Kesiapsiagaan Dini Hadapi Karhutla: Jajaran Polsek Pemulutan Gandeng Tiga Pilar Gelar Patroli dan Sosialisasi

Upaya antisipasi dini terhadap ancaman bencana kebakaran hutan dan lahan di wilayah hukum Polsek Pemulutan kembali digencarkan melalui aksi lapangan yang melibatkan berbagai unsur instansi terkait pada Jumat, 18 September 2026. Berdasarkan dokumentasi laporan resmi, rangkaian kegiatan penyuluhan serta pemantauan wilayah tersebut dimulai sejak pukul 09.00 WIB hingga tuntas tanpa hambatan.

Operasi pengawasan terpadu ini dikoordinasikan secara langsung oleh pimpinan sektor setempat yakni Kapolsek Pemulutan, AKP Nunggrah Angga Oktari, S.H., yang didampingi oleh Wakapolsek Pemulutan, Ipda Hairil Anwar. Kekuatan personel di lapangan turut diperkuat melalui keikutsertaan para petugas Bhabinkamtibmas Polsek Pemulutan, jajaran perangkat desa setempat, delegasi dari kelompok Masyarakat Peduli Api, regu khusus penanggulangan karhutla polsek, serta prajurit TNI dari Koramil Pemulutan.

Berdasarkan penetapan rute operasional, sasaran lokasi yang menjadi fokus utama dalam patroli pencegahan karhutla kali ini mencakup dua kawasan desa, yaitu Desa Simpang Pelabuhan Dalam serta wilayah Desa Pemulutan Ilir.

Pelaksanaan program imbauan dan peninjauan lapangan ini diinisiasi sebagai bentuk nyata konsistensi dalam merajut kerja sama antarlembaga guna meredam potensi kebakaran hutan dan lahan, terkhusus pada area-area yang dipetakan memiliki tingkat kerawanan tinggi di bawah teritori hukum Polsek Pemulutan. Berdasarkan laporan akhir petugas, seluruh rangkaian agenda pengamanan tersebut berakhir dengan tertib serta situasi secara umum terpantau aman dan terkendali.

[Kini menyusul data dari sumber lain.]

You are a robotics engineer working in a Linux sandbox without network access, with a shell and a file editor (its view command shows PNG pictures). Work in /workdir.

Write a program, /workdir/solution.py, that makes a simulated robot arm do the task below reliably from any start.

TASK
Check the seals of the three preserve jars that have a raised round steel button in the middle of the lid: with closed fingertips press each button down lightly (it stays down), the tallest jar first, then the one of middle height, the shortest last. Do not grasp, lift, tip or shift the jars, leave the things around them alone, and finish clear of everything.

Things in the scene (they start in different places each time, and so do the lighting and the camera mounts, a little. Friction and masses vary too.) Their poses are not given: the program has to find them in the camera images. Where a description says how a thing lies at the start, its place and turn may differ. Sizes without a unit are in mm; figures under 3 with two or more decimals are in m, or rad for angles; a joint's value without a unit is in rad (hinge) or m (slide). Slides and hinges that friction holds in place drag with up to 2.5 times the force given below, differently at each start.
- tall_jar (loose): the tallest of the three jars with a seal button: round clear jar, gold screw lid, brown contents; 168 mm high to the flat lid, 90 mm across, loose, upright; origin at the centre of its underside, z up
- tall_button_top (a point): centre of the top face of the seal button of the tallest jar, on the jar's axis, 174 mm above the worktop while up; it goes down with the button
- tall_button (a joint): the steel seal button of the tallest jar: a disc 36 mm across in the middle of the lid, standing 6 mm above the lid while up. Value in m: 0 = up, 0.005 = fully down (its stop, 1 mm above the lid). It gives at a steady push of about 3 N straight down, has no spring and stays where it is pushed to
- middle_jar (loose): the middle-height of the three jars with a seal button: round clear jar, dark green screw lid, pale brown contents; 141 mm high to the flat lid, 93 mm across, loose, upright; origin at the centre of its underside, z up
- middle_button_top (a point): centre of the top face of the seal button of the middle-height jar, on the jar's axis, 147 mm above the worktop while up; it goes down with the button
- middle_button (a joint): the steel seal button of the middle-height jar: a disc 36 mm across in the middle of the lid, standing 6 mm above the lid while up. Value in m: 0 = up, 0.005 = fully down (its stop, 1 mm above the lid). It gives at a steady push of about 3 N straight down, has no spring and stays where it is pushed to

Sebagai bagian dari catatan penting pelaksanaan tugas, para aparat yang turun langsung ke tengah warga juga aktif memberikan pemahaman komprehensif mengenai risiko bahaya karhutla. Dijelaskan bahwa insiden kebakaran yang dibiarkan tanpa penanganan cepat dikhawatirkan dapat merambat luas serta menimbulkan kerugian besar bagi kelestarian alam, kesehatan publik, hingga mengganggu kelancaran rutinitas warga sehari-hari.

Di samping itu, agenda pengawasan ini sekaligus menjadi bentuk kesiagaan aparat dalam merespons dinamika cuaca cerah yang berisiko memicu peningkatan titik api bilamana terdapat aktivitas pembukaan lahan yang dilakukan secara sembrono oleh oknum tidak bertanggung jawab.